ABC’s Friends meet in SA as enemies mass in Canberra

Jun 24, 2015, updated May 13, 2025

The Friends of the ABC have held a crisis meeting in Adelaide today, declaring the furore over a terrorist sympathiser appearing on the flagship Q&A program a “political beat-up”as the Abbott Government’s critique of the national broadcaster intensifies.

Coalition frontbenchers have been on the offensive after Monday night’s panel show allowed terrorist sympathiser Zaky Mallah into its studio audience to quiz the program’s guests.

Mallah grilled Liberal Foreign Affairs spokesman Steve Ciobo about his 2003 arrest on terrorism charges, of which he was later acquitted, and claimed the Abbott Government had “justified many Australian Muslims to leave and go to Syria and join ISIL”.

The exchange came amid a dicussion about the Federal Government’s plan to strip citizenship from dual nationals suspected of terrorism, with Ciobo telling Mallah he would be pleased to be a part of a government that would say “you’re out of the country”.

Mallah has served time for threatening violence against a Commonwealth official.

But Jessica Knight, SA Friends of the ABC president, told InDaily the incident was “an example of the honesty of the ABC”, which would “allow anybody on”.

“They do need to vet people, but this person slipped through the net in some way, in the same way as the person who attacked the café in Sydney (gunman Man Haron Monis),” said Knight, who admitted she didn’t see the show.

“If they’d known this would happen, they wouldn’t have allowed him to be there,” she said.

Knight said the furore was being blown “out if all proportion”, as the Government took “any excuse to undermine the ABC”.

“It’s a wonderful opportunity for Abbott to have a go at the ABC … it’s grist to the mill for him; more reason for him to say, ‘There you are, that’s why we should cut their funding or stop having programs like that’.”

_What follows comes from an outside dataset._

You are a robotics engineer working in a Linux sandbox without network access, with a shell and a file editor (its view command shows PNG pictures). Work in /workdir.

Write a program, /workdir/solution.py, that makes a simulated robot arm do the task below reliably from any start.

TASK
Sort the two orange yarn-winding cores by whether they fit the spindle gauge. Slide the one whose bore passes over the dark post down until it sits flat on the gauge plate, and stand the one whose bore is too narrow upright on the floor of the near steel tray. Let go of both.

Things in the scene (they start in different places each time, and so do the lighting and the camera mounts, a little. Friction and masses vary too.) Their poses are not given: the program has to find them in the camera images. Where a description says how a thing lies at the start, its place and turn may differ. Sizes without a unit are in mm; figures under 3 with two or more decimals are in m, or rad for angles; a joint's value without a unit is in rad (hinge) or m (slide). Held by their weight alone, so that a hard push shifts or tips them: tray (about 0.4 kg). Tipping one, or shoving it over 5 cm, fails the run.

She said the ABC charter dictated the “freedom of individuals to be able to speak and say what they wish to say”.

“I know you have to be careful as well, but that is part of the charter,” she said.

Zaky Mallah on Q&A. Photo: ABC
Zaky Mallah on Q&A. Photo: ABC

The meeting, with representatives from each state, unanimously agreed the ABC was being “seriously undermined because powerful forces are at work to destroy Australian public broadcasting”.

“Since savage cuts were made in the 2014 budget – in breach of a pre-election promise by Mr Abbott – domestically the ABC will lose $254 million over four years; nationally, 400 staff have lost their jobs, and regional facilities or studios, such as in Adelaide, have been closed or significantly downgraded,” Knight said.

Stay informed, daily

Graeme Connelly, from the Victorian Friends of the ABC, said: “Without immediate action to stop the attacks on the ABC, Australia will lose the skills and leadership of its very highly respected national broadcaster.”

The political fallout from the Q&A episode ramped up today, with Liberal frontbencher Peter Dutton accusing ABC journalists of running a “protection racket” for the program.

Management has admitted the decision to allow Zaky Mallah air time during Monday night’s program was an error in judgment, and will coordinate with federal police on a comprehensive review.

But Dutton questioned what he labelled a “rear-guard action” by ABC journalists, telling Radio National today: “There’s this protection racket that’s being run and I don’t think that bodes well”.

The episode has re-ignited the running feud between the national broadcaster and the Murdoch media, with Greens senator Penny Wright criticising Brisbane’s Courier-Mail for its front-page featuring the ABC logo Photoshopped onto the Islamic State flag.

That followed Tony Abbott leading the charge yesterday, labelling the ABC a “lefty lynch mob” and asking it: “Whose side are you on?”

“They have given this individual, this disgraceful individual, a platform and in so doing, I believe the national broadcaster has badly let us down,” the Prime Minister said.

Communications Minister Malcolm Turnbull told parliament it was “extraordinary” that Mallah was included in a live audience with “no physical security checks”.

Mallah has stood by his comments, writing in the Guardian Online that “the so-called Islamic State would be extremely happy to hear what Steve Ciobo had to say on Q&A”.

“It feeds into their recruitment propaganda,” he said.